In diretta dall'Asia

Poeti a Seoul (e altri lacrimogeni)

Seoul è così grande che la percepisco solo un pezzo per volta. Rasa al suolo con la seconda guerra mondiale e poi con la lunga guerra che divise le due Coree, è quasi interamente ricostruita, al di qua e al di là di un largo fiume che determina ampie highway, ponti, svincoli. Il suo centro è poco riconoscible, non ortogonale, vedo un muro e  centinaia di autobus addossati a quel muro come nelle vie adiacenti: è il parco che racchiude i templi antichi, le mura.

Nella hall dell’albergo incontro un personaggio mitico. “Un po’ old fashioned”, mi disse Kim Young-ha. Lo trovo con la faccia piegata costantemente da un lato come in una smorfia di leggero disgusto, ma è solo un atteggiamento iniziale, una sorta di timidezza: l’espressione di default.

Restiamo in piedi nella hall: i bar sono troppo expensive, dice lui, ma abbiamo ancora una ventina di minuti buoni prima che arrivino il poeta e la editor. Gli chiedo: ma quindi prete? o spretato? “Brother”, risponde piegando di nuovo la testa da un lato, sorpreso della mia ignoranza. Fratello di Taizè, nome già sentito nel terzo mondo. Opere di carità, sì, ma quest uomo arriva decenno orsono e si fa affascinare dalla lingua coreana, dalla sua letteratura classica, e poi dai poeti contemporanei. E parlandomi della democrazia, degli anni settanta e ottanta  e novanta usa questa espressione: beh, e poi mi son preso anch’io la mia dose di lacrimogeni e tutto quanto.

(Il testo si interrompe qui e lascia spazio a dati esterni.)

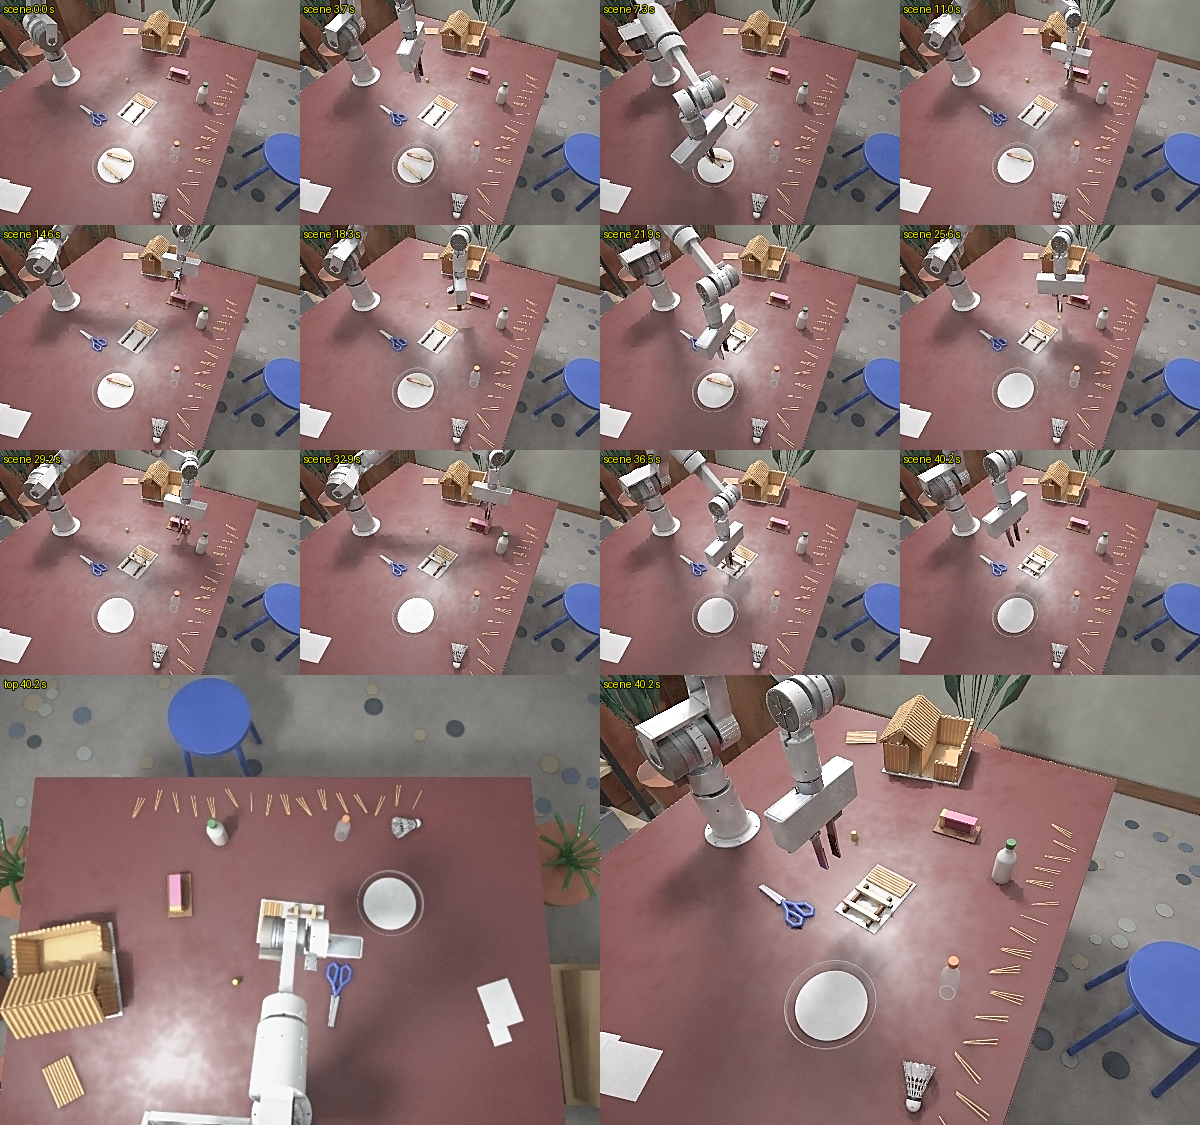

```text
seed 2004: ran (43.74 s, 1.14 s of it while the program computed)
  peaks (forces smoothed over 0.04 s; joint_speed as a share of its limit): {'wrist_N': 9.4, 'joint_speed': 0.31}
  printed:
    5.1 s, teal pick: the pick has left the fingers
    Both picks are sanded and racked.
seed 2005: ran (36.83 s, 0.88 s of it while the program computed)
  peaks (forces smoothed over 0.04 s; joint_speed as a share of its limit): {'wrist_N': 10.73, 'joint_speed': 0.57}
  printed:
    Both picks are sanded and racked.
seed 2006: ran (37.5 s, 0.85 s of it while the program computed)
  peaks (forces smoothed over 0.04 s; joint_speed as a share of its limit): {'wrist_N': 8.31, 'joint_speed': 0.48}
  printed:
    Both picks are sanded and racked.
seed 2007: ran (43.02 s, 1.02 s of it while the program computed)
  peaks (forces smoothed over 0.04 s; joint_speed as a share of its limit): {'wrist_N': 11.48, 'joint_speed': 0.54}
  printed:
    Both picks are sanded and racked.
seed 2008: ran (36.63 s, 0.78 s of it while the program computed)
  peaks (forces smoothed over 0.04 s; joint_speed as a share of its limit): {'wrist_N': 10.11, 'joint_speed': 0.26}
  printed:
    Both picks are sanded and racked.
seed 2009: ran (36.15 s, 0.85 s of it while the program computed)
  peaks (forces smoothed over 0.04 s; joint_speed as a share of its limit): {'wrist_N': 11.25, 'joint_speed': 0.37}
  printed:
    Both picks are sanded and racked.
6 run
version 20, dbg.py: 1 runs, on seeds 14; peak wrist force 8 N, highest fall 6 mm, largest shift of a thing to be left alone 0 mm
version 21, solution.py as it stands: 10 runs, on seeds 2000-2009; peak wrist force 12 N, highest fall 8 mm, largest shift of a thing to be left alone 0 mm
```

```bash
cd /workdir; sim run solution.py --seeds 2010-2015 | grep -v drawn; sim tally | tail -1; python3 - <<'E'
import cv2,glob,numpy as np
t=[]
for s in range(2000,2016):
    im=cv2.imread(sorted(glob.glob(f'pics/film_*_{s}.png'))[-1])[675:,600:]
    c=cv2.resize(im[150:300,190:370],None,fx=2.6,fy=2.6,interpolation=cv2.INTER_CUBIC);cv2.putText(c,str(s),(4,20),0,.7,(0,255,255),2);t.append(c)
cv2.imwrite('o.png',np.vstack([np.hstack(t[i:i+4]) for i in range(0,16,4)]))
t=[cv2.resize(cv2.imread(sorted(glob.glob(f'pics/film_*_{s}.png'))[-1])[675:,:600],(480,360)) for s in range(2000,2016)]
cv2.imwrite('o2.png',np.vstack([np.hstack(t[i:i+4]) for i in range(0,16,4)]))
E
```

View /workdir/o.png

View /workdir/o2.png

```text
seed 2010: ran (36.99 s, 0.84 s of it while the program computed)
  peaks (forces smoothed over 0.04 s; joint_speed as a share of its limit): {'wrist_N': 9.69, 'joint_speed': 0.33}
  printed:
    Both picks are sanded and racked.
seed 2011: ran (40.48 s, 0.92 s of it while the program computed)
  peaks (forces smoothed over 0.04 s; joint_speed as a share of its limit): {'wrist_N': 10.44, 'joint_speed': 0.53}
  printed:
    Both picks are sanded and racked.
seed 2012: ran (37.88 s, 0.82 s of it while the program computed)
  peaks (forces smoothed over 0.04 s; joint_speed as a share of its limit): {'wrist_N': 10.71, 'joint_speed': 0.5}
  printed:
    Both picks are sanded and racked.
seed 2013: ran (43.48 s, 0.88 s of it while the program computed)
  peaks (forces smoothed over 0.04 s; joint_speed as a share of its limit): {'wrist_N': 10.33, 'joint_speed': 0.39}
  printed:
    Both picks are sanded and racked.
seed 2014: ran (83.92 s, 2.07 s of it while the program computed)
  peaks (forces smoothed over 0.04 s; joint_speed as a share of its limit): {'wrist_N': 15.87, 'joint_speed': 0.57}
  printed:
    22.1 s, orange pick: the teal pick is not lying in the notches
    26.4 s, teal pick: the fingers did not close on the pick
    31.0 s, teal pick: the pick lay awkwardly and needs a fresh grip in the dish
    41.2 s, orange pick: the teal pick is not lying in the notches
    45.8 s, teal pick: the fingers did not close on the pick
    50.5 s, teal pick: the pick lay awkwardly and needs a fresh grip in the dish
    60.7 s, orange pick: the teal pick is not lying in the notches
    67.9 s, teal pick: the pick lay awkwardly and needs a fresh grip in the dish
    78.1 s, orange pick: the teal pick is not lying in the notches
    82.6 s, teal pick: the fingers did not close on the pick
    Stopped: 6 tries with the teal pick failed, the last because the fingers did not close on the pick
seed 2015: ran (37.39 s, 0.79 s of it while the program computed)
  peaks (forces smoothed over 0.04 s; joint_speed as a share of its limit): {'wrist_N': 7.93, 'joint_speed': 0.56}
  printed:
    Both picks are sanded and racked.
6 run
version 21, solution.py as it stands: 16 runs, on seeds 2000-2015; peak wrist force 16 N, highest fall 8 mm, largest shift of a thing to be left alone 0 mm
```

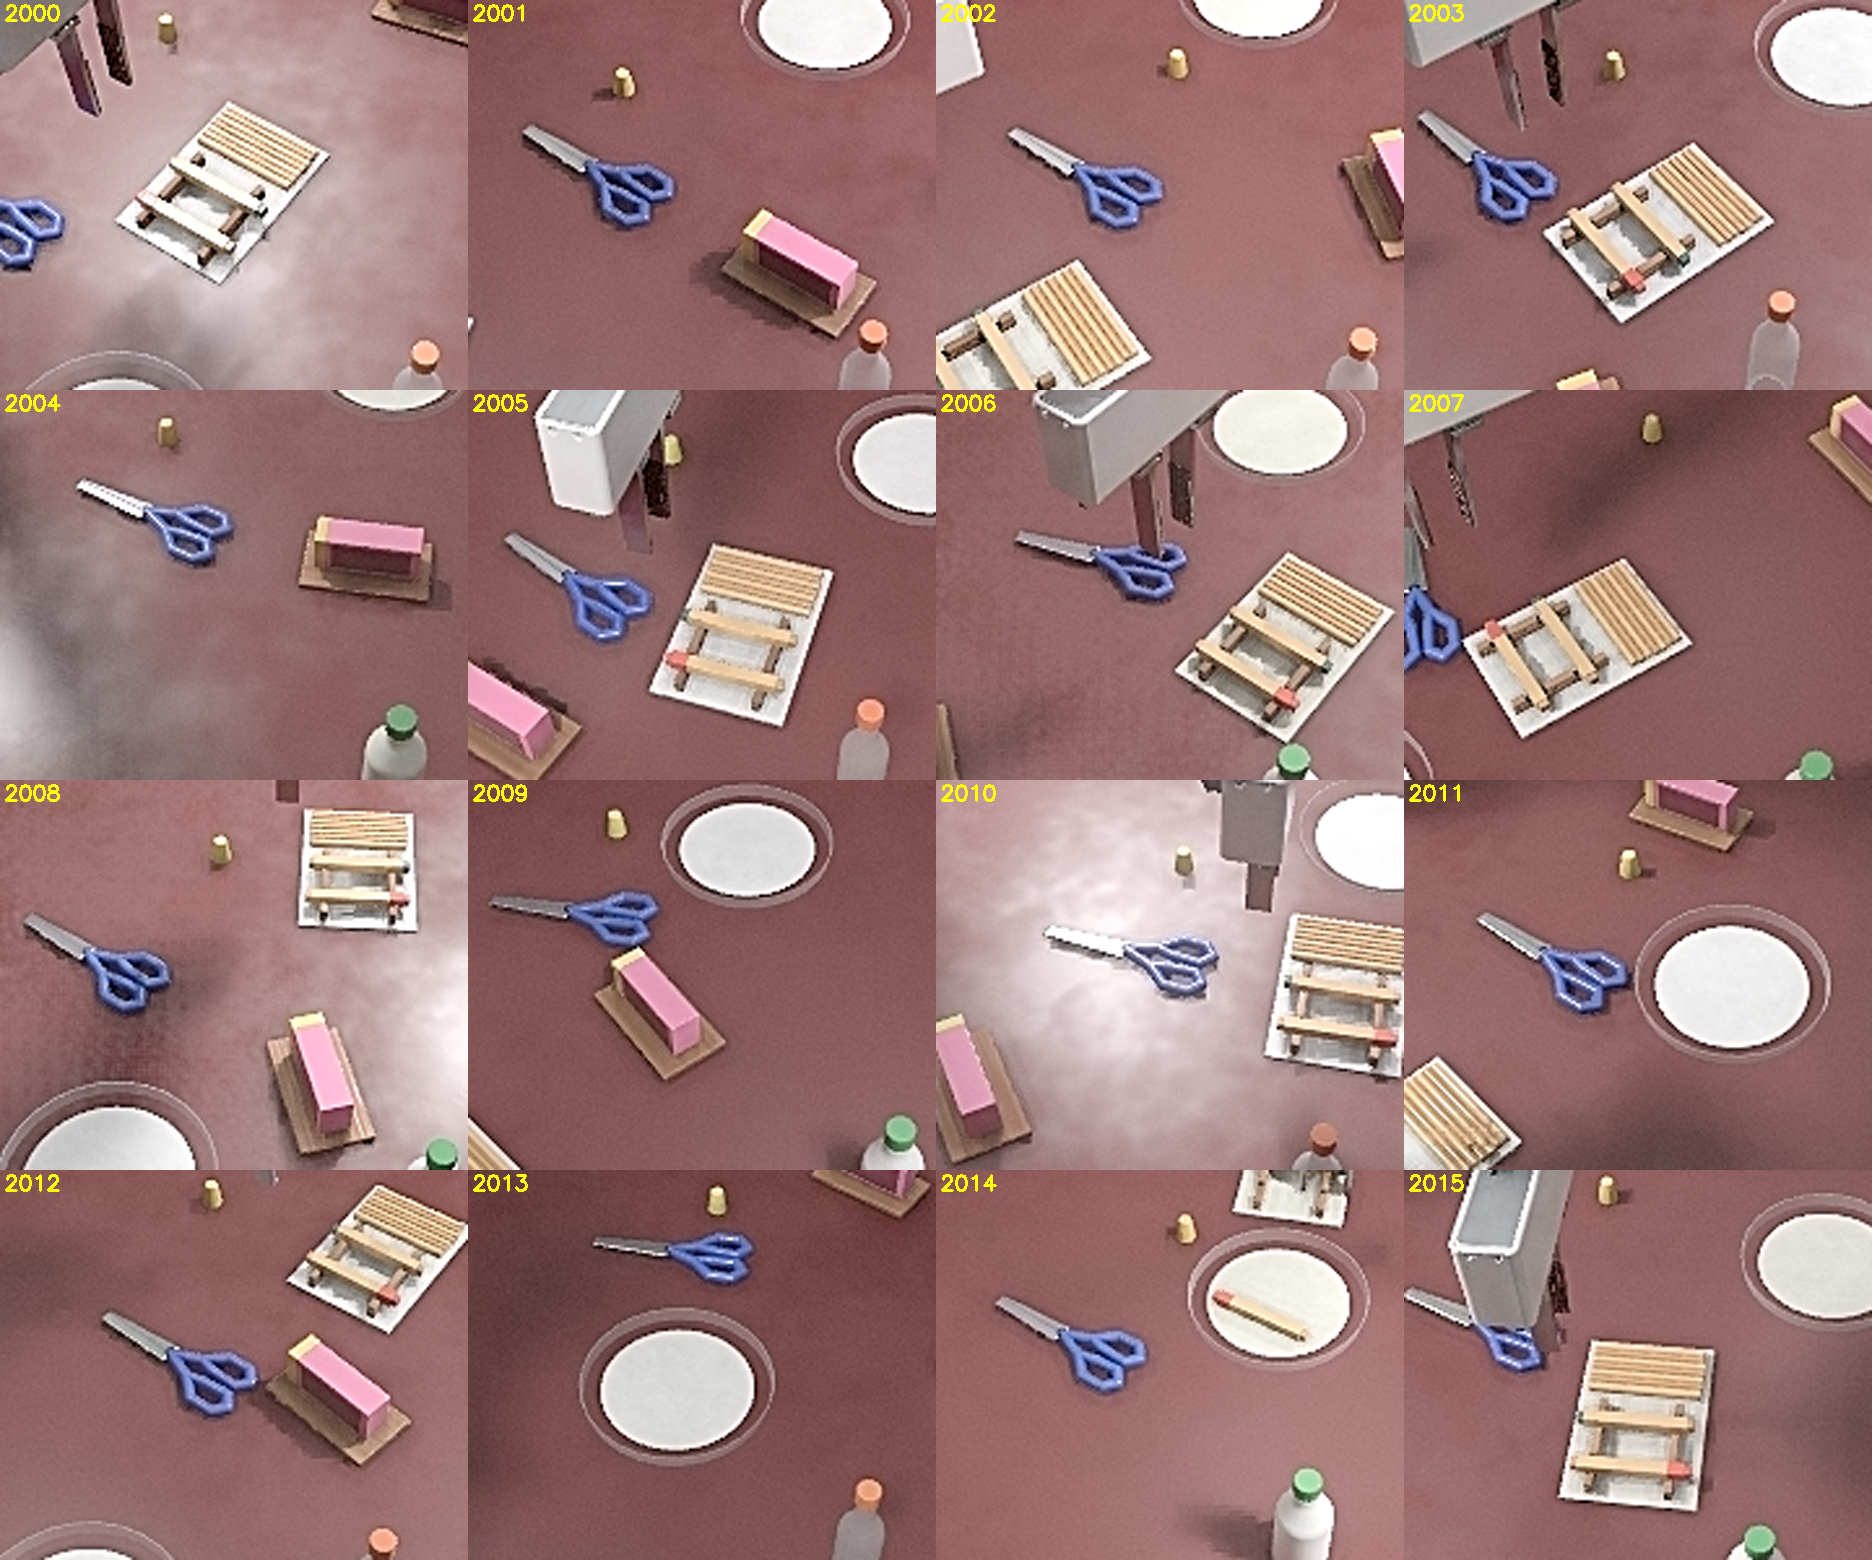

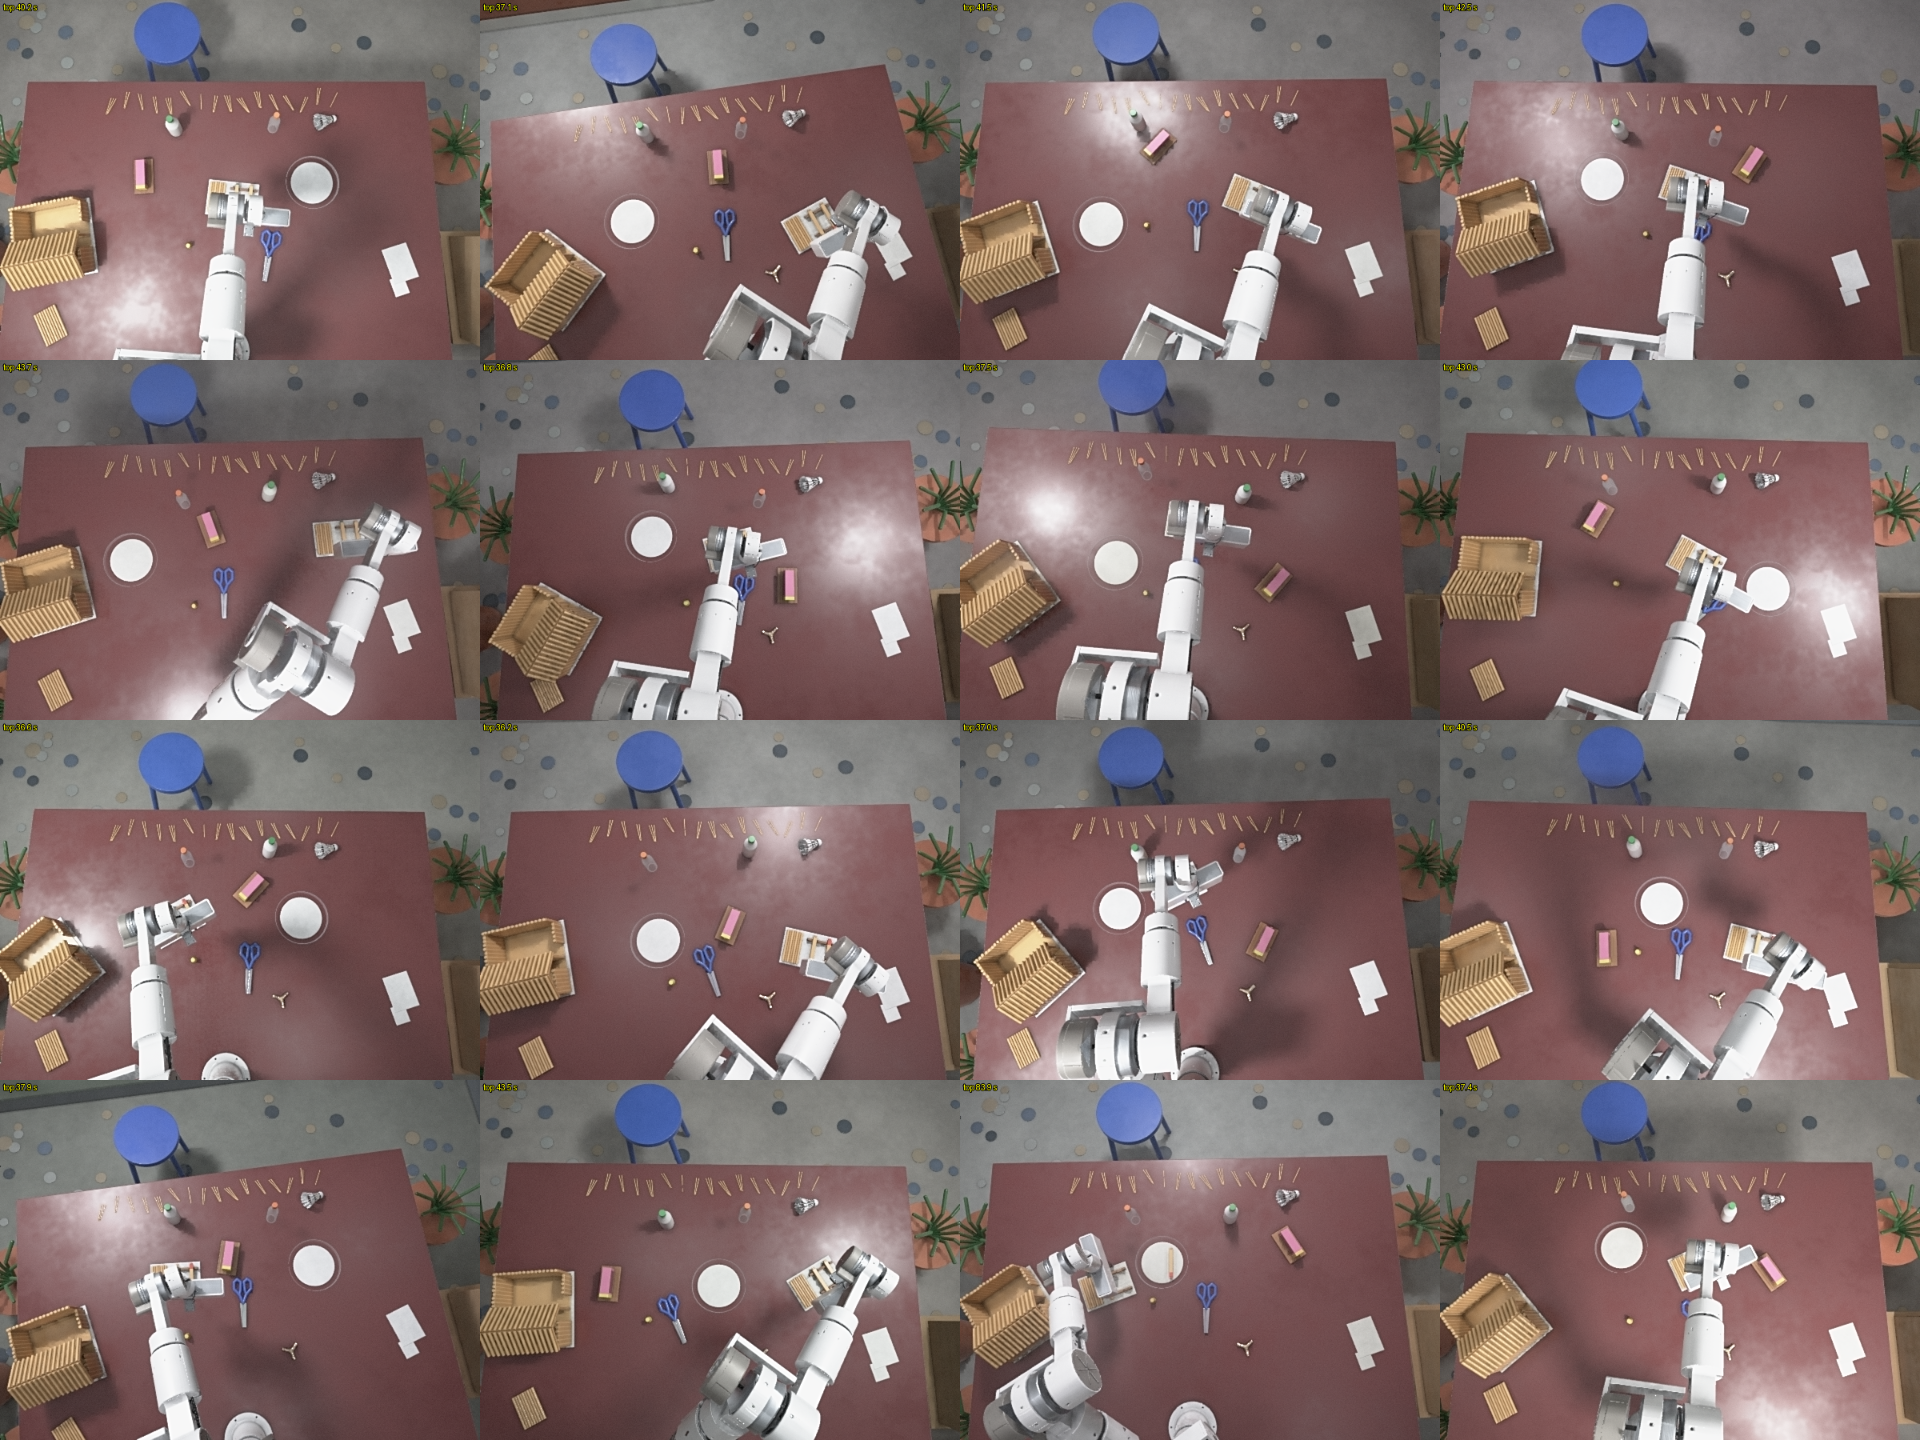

Viva il Brother allora: la poesia la traduce, gli piace. A Londra alla fiera del libro accompagna un nome più famoso di quello che mi porta questa sera, ma l’ha tradotto lui. Shim Bo-seon, che quando arriva vestito di un giubbino in questa hall di gente in blazer, in completo grigio, non da mostra di vergognarsene. Timidezza zero, semplicità, un impiego all’università (noiosissimo, mi dice). La cotraduttrice di  Shim Bo-seon, che ci accompagna fa un po’ da tappezzeria: parla a voce troppo bassa, non la sento, dopo un po’ esce dalla conversazione.

Per andare al ristorante passiamo da un immeso mercato nel sottosuolo: è quasi tutto kimchi il cibo fermentato tipico di qua. Fermentato? Sì, lo salano, aggiungono acqua, e poi lo lasciano qualche giorno a macerare. Pesce, carne, verdura. Ai banchetti si può assaggiare. Assaggio tutto.

E’ una cena veloce, questa, io e il giovane poeta non riusciamo a parlarci moltissimo, nel frastuono di un ristorante popolare. Ma quello che ci tiene a spiegarmi è quanto lui voglia distinguersi dalla tradizione classica: la poesia come letteratura alta, con un vocabolario inaccessibile ai più non gli interessa. Predilige l’utilizzo delle locuzioni gergali, i modi di dire della gente qualunque, per la strada, che a suo dire riflettono il loro modo di vivere, e di pensare.

Io provo a dirgli che la poesia in Italia non ha la forza di penetrazione che le vedo avere in Asia. Pochi sono i nomi di poeti contemporanei che ricordo, e gli cito due che virano sul dialettale, la lingua delle persone comuni: Luzi e Zanzotto.

E mi dice lui, Shim Bo-seon, quello che stavo per domandargli io: che sì, la scrittura contemporanea coreana (e aggiunge: sopratutto quella maschile), ha la sua origine in quegli anni ottanta di contestazione, e di rifiuto di una modernizzazione che ormai li ha travolti. ma loro non hanno voglia di piegarsi. E me lo dice lui: è come il punk. Punk will never die.

Poi, per la strada, circondati dagli impiegati in grigio usciti dagli uffici del centro che mangiano ai tavolini, mi dice (meglio: mi declina un suo verso li per lì): la Corea è così: questi in giacca e cravatta cenano e continuano a parlare del loro lavoro, non hanno altri argomenti, i giovani guardano la tv, hanno i videogiochi, e vanno a ballare, in silenzio. Anche i poeti quando si trovano insieme restano in silenzio: però bevono.

L’ha detto lui.

E Brother Antony? Nato in Cornovaglia, diventato presto Frate di Taizè, naturalizzato sudcoreano, con il nome di An Sonjae. Dal cognome An, per facilitare noi occidentali, il nome Anthony.